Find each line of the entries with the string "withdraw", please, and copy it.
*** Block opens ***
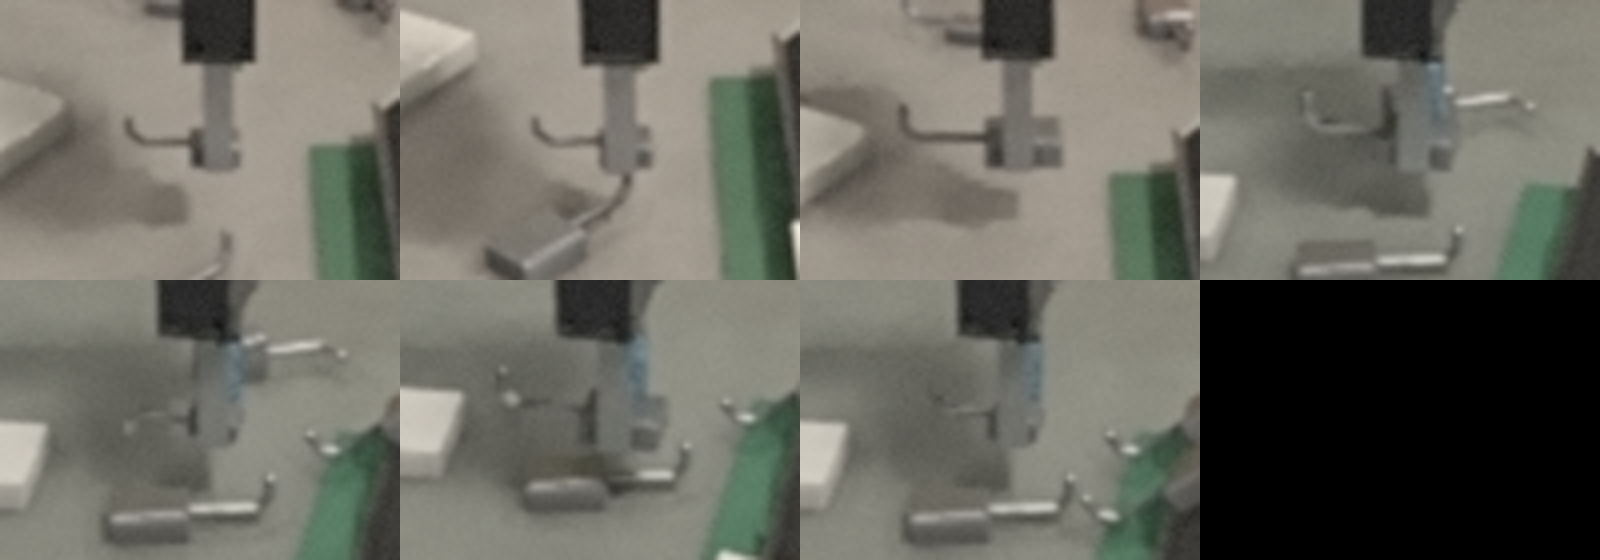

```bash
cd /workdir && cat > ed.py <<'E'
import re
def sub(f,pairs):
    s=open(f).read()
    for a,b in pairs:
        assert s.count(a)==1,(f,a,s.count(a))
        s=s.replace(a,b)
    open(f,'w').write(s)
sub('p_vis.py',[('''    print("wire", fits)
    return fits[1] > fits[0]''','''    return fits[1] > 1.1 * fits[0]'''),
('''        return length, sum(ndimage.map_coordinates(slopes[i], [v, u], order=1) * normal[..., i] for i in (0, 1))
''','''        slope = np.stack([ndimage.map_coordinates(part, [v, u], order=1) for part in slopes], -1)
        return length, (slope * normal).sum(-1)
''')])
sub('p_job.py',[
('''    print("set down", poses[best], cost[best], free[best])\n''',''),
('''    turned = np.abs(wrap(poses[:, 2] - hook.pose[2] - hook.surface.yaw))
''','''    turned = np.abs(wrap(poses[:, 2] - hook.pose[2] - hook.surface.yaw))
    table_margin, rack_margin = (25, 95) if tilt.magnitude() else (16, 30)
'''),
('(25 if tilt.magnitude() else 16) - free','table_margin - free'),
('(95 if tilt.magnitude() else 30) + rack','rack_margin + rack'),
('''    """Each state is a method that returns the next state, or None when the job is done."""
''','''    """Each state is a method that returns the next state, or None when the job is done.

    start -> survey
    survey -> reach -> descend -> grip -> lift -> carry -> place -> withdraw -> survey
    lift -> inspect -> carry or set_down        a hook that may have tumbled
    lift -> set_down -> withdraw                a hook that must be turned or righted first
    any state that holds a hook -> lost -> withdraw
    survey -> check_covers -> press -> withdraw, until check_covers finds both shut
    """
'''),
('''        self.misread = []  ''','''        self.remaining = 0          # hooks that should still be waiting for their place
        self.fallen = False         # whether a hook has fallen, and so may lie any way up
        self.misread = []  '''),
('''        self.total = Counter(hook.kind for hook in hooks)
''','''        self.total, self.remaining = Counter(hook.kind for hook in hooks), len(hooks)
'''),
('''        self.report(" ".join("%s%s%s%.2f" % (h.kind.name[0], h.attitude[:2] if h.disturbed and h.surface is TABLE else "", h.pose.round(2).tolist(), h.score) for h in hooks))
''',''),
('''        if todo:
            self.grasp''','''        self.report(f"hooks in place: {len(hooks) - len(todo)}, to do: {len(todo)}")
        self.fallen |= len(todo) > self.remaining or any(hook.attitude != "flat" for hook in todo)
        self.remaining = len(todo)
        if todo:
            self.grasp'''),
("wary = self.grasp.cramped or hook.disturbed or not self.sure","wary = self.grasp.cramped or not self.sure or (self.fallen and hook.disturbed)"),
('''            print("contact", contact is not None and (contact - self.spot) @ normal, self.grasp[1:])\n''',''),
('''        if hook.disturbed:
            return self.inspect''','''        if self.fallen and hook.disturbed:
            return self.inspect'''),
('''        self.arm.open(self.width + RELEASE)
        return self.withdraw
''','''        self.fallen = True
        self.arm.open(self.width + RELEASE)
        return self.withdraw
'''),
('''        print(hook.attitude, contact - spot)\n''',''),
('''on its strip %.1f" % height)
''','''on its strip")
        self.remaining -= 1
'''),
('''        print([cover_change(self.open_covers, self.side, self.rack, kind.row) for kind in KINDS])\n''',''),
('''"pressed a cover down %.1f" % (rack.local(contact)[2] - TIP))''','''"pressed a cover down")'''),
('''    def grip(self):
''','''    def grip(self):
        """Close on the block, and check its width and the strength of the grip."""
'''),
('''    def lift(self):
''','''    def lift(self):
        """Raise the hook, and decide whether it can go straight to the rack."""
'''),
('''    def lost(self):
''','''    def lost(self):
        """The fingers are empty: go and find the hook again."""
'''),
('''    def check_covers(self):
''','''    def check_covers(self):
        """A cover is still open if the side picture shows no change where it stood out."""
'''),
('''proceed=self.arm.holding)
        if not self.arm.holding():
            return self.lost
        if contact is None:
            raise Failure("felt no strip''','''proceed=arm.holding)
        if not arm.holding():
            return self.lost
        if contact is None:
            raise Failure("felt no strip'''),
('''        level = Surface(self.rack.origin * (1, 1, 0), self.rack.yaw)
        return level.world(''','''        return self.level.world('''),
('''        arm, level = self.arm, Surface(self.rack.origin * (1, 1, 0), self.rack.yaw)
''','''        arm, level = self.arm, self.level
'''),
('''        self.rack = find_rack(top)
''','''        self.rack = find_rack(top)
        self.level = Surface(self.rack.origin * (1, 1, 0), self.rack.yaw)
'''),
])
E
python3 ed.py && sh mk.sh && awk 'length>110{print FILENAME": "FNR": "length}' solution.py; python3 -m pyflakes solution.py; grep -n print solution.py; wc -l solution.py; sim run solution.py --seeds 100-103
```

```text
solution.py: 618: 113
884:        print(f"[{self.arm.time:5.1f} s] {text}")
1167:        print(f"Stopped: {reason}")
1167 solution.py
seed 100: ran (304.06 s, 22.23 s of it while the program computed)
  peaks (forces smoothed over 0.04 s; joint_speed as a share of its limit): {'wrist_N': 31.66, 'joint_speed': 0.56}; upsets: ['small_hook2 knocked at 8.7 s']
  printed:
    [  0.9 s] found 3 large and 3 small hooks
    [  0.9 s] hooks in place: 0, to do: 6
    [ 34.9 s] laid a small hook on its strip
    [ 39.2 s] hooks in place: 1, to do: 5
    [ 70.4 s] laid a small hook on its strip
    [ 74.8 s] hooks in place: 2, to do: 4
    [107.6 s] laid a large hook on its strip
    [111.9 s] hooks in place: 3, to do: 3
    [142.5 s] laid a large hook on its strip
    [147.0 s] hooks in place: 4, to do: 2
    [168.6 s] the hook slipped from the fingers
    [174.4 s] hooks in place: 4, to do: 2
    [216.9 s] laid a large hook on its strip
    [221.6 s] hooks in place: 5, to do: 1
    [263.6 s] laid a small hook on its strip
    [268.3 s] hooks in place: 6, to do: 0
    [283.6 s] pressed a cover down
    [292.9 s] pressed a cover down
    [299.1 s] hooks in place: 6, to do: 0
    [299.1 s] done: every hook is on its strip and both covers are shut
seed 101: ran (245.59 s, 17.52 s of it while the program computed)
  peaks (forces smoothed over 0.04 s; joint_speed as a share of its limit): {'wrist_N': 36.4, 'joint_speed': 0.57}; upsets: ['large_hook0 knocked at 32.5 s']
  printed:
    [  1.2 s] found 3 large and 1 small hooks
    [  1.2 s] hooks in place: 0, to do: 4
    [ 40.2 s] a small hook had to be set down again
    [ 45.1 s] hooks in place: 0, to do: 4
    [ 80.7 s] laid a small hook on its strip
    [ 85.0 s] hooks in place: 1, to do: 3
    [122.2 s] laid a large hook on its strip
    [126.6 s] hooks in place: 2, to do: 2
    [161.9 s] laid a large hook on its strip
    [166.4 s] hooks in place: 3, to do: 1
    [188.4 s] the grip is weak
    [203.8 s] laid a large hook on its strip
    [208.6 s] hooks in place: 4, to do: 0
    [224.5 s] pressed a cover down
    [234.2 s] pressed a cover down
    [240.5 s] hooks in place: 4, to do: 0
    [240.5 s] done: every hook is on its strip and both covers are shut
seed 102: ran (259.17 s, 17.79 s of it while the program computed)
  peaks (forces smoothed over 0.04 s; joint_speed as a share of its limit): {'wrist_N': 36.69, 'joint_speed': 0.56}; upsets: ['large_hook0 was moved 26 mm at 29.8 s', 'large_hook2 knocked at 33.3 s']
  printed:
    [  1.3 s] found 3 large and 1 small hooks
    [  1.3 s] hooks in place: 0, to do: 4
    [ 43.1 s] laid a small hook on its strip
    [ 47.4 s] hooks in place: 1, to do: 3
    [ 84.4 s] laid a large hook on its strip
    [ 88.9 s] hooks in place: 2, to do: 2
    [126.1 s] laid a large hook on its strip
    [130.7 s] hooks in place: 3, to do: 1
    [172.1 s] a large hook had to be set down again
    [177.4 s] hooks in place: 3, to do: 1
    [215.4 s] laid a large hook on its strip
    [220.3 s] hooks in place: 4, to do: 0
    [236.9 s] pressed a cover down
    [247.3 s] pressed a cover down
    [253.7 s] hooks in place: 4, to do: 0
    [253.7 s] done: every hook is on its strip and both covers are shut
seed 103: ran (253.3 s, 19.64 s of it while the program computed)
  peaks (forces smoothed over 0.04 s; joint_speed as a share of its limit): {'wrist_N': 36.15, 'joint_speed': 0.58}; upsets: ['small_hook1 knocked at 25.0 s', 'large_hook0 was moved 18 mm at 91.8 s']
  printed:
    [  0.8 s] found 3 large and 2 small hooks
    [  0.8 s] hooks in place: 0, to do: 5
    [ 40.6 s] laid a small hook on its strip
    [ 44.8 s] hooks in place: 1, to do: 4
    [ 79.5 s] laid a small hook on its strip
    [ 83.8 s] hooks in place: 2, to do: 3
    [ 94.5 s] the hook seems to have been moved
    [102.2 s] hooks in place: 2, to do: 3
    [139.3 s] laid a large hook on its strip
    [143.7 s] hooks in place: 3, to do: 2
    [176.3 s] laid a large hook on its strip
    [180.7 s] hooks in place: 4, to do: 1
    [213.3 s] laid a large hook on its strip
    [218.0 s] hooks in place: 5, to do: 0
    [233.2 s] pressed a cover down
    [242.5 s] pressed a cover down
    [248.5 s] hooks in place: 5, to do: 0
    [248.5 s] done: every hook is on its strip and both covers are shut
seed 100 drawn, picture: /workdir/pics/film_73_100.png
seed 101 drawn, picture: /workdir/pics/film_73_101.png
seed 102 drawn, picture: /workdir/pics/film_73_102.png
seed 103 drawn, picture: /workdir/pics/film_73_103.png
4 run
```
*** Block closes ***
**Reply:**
    survey -> reach -> descend -> grip -> lift -> carry -> place -> withdraw -> survey
    lift -> set_down -> withdraw                a hook that must be turned or righted first
    any state that holds a hook -> lost -> withdraw
    survey -> check_covers -> press -> withdraw, until check_covers finds both shut
        return self.withdraw
        return self.withdraw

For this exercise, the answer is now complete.